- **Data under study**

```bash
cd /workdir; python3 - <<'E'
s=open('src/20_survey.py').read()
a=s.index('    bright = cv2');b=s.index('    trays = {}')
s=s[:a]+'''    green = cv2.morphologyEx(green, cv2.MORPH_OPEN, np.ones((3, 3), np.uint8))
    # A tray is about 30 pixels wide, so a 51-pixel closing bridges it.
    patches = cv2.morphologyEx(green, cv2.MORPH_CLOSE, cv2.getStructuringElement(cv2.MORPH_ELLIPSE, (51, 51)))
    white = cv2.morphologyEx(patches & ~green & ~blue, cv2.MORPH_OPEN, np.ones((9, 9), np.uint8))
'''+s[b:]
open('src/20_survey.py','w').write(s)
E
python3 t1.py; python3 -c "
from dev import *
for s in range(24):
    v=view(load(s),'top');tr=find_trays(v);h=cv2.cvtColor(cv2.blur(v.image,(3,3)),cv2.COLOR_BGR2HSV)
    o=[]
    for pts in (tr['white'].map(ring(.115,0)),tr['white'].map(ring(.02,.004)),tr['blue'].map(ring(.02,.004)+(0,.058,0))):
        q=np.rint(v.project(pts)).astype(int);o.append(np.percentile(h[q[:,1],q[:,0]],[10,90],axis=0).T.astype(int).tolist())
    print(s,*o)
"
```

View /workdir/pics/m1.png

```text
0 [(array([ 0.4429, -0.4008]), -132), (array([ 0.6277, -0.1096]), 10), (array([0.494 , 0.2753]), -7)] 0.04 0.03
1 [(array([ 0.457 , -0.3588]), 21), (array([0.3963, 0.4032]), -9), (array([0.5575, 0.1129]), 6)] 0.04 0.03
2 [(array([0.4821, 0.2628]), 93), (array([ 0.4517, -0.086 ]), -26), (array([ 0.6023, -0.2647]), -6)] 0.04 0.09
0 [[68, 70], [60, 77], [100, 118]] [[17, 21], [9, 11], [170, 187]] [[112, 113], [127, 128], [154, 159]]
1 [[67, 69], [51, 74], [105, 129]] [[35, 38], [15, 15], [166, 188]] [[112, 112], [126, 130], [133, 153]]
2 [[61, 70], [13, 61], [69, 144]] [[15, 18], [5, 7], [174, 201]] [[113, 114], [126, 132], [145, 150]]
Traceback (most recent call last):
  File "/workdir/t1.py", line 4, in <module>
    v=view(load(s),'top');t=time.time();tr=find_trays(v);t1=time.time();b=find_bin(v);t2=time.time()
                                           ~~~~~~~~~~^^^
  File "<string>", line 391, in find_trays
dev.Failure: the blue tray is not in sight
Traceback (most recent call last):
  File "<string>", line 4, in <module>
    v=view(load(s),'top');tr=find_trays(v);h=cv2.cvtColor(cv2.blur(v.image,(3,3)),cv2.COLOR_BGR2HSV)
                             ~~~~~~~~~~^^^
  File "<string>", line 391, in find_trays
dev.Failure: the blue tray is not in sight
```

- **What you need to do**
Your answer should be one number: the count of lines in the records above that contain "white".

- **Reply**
2